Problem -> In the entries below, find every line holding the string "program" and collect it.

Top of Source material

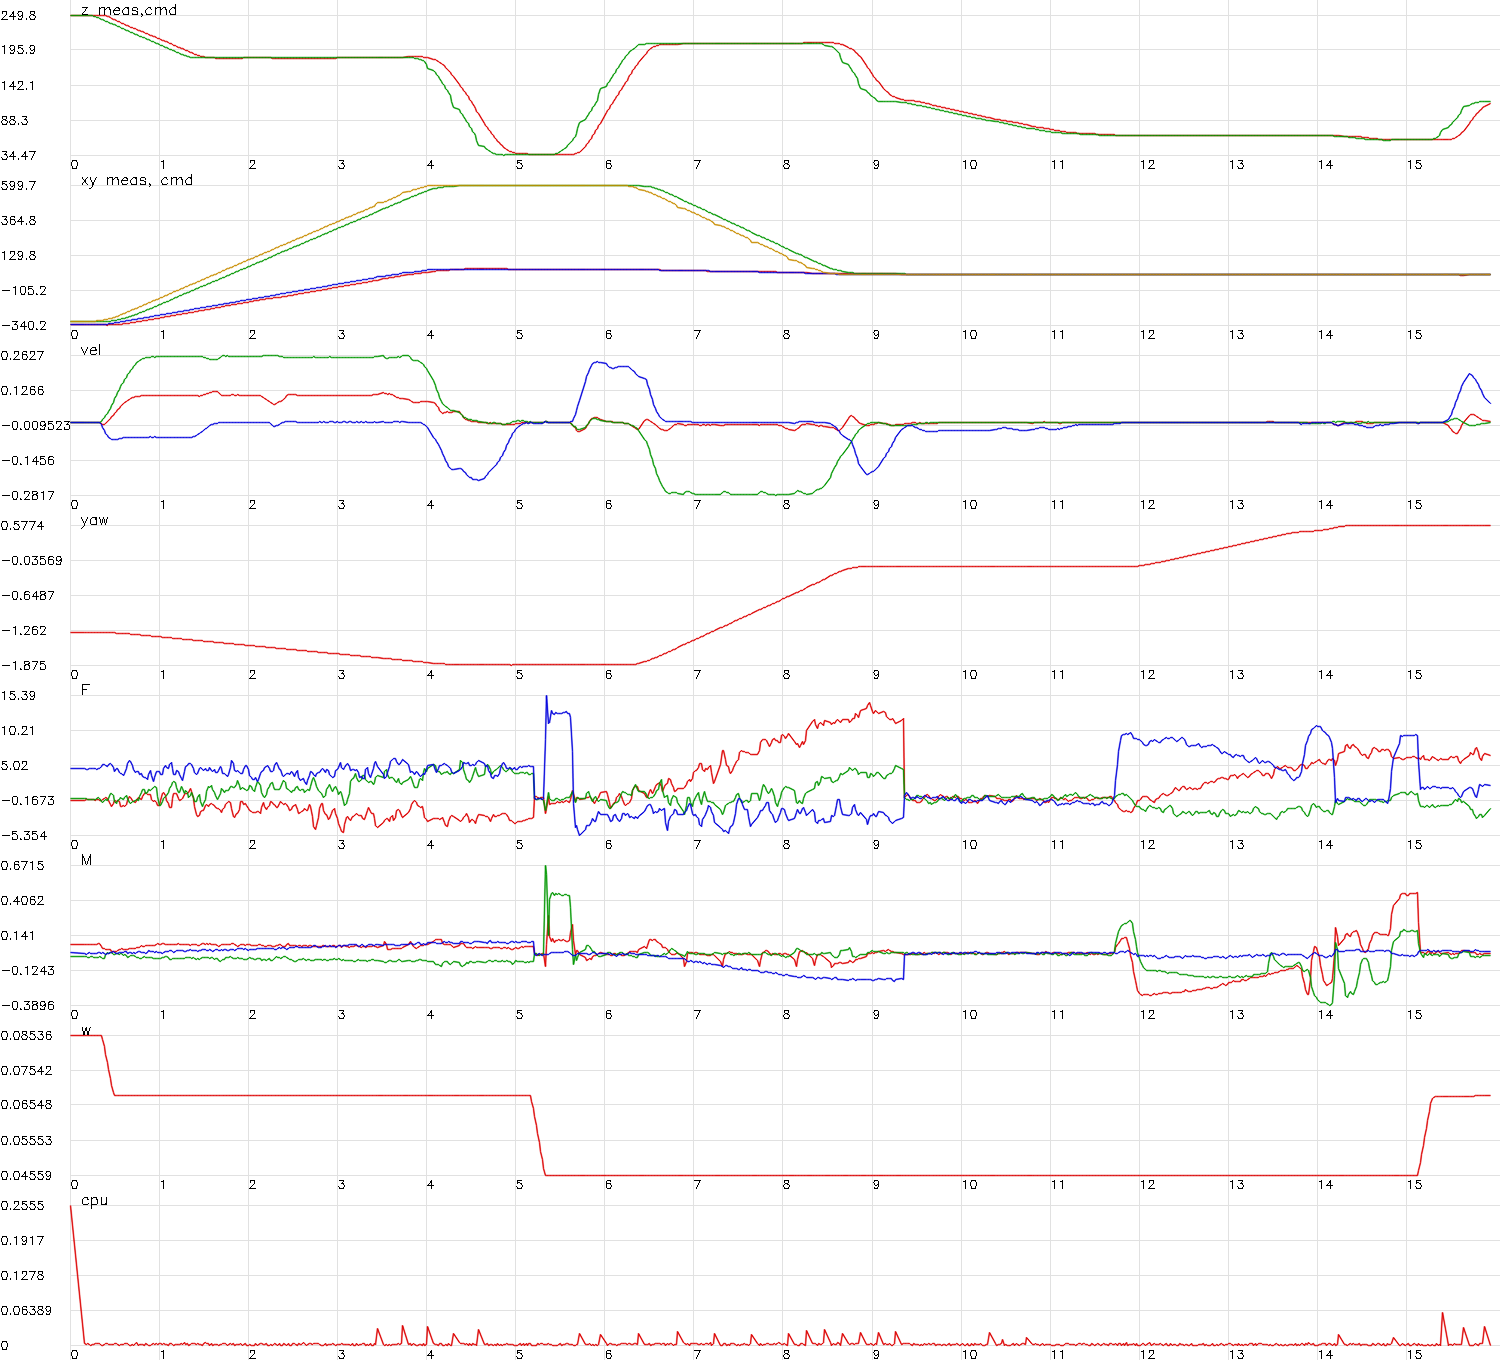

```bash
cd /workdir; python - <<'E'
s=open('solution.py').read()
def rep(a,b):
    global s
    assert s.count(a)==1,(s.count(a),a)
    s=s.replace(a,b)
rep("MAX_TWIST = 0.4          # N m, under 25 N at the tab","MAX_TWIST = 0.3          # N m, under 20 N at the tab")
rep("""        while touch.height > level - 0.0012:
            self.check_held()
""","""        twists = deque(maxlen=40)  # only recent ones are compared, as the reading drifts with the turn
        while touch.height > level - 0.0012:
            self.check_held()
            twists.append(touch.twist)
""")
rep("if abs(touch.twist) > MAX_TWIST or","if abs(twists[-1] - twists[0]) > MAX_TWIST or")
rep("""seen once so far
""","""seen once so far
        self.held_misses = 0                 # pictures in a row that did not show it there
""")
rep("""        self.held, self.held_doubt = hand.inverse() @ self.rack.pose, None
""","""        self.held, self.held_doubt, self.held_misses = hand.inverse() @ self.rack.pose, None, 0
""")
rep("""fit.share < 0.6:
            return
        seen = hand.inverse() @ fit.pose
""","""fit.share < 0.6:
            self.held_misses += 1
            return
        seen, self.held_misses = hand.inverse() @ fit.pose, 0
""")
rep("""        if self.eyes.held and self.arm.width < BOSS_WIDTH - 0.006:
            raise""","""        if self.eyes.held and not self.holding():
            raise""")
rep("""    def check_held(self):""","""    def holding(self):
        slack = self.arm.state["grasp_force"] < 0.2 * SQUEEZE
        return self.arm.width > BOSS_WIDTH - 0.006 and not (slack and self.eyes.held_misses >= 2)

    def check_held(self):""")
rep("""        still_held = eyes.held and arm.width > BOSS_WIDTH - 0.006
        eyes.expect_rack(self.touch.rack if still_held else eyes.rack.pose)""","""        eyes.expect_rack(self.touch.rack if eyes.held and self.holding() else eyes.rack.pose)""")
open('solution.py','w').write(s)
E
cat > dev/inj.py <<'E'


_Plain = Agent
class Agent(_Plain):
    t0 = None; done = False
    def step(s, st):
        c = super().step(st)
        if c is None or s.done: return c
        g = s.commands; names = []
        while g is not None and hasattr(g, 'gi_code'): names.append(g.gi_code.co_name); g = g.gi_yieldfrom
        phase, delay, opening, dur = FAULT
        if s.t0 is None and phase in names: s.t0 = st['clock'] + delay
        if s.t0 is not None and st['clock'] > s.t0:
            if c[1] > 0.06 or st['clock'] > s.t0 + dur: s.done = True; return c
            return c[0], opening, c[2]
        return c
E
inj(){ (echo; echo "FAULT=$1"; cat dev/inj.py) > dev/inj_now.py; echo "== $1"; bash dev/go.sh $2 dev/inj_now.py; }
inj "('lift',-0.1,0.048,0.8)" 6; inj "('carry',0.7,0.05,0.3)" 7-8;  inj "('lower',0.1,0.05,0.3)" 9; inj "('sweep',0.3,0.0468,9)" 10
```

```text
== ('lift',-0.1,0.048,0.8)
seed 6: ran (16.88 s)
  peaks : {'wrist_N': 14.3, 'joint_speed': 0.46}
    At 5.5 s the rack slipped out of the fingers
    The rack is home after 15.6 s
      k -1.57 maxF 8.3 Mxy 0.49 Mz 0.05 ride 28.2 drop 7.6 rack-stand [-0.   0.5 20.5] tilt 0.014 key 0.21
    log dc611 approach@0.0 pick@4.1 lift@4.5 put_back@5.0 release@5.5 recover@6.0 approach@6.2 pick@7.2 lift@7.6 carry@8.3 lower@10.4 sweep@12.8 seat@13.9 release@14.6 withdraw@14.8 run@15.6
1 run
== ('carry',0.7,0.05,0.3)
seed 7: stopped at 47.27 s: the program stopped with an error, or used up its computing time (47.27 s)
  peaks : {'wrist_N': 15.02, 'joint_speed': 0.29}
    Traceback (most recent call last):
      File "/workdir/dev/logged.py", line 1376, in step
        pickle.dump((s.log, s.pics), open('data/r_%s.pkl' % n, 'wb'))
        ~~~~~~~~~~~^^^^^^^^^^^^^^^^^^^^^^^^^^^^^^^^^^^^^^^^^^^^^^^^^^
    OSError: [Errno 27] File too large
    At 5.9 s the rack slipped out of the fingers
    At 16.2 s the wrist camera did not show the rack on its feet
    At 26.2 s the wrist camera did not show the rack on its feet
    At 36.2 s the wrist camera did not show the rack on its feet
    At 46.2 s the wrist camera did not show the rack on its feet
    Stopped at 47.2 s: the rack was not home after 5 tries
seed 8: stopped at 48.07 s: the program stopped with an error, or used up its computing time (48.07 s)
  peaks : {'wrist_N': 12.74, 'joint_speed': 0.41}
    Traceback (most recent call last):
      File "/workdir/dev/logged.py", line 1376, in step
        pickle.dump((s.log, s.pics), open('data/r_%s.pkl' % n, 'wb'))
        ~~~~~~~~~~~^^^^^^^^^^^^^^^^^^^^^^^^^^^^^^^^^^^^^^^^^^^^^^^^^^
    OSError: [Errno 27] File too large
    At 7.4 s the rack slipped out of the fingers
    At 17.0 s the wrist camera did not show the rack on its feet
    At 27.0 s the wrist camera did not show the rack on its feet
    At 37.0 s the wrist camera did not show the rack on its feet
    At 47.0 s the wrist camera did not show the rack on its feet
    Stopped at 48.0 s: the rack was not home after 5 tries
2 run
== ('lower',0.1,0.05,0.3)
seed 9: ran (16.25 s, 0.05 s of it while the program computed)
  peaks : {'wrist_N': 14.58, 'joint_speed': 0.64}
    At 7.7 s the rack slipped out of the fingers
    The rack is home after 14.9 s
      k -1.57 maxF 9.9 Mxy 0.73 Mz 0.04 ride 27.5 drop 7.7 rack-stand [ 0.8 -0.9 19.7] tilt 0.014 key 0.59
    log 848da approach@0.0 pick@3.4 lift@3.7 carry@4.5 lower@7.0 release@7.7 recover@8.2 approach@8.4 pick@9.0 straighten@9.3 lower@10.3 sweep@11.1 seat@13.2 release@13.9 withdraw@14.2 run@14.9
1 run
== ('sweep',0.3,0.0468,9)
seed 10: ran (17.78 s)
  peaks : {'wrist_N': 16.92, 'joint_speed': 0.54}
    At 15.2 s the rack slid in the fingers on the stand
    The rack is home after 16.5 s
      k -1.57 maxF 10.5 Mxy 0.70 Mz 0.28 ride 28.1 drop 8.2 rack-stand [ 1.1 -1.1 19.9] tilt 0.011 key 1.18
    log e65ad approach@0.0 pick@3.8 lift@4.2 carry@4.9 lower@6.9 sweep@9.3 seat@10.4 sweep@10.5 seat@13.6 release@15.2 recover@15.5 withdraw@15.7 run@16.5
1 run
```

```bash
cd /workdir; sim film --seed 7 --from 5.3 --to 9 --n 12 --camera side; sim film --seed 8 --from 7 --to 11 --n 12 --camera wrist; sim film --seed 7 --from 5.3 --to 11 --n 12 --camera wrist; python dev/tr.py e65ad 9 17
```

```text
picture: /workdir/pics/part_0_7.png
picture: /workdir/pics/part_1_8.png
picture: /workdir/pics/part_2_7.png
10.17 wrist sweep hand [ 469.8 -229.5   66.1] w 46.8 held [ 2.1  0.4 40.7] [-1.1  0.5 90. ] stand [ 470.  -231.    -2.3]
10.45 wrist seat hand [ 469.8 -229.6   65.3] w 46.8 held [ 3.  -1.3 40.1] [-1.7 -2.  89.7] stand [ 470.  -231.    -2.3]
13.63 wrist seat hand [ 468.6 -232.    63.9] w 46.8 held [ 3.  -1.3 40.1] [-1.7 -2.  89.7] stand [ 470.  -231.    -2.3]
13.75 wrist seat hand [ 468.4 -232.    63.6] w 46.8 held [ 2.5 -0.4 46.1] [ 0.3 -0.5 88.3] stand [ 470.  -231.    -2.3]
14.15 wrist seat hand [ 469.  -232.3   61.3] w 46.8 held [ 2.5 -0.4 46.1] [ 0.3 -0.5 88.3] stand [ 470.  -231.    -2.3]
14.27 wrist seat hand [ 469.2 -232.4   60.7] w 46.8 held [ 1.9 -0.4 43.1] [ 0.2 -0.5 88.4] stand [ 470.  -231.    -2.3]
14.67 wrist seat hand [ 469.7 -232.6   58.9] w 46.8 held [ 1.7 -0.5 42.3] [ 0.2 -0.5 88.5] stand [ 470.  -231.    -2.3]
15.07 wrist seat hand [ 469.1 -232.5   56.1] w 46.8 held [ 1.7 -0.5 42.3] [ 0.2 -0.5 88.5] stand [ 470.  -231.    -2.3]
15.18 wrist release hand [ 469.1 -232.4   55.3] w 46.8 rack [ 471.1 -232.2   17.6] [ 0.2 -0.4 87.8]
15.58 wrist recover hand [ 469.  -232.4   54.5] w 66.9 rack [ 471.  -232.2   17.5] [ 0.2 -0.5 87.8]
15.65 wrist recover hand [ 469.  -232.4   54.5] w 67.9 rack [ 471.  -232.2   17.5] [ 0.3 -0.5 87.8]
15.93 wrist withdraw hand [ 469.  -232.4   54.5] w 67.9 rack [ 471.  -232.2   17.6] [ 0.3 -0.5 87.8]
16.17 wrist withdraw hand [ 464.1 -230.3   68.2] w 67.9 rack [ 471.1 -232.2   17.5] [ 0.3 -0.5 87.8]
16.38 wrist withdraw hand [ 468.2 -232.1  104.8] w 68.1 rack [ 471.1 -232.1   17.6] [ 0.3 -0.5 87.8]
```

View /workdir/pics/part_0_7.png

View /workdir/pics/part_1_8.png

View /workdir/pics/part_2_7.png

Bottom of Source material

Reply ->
seed 7: stopped at 47.27 s: the program stopped with an error, or used up its computing time (47.27 s)
seed 8: stopped at 48.07 s: the program stopped with an error, or used up its computing time (48.07 s)
seed 9: ran (16.25 s, 0.05 s of it while the program computed)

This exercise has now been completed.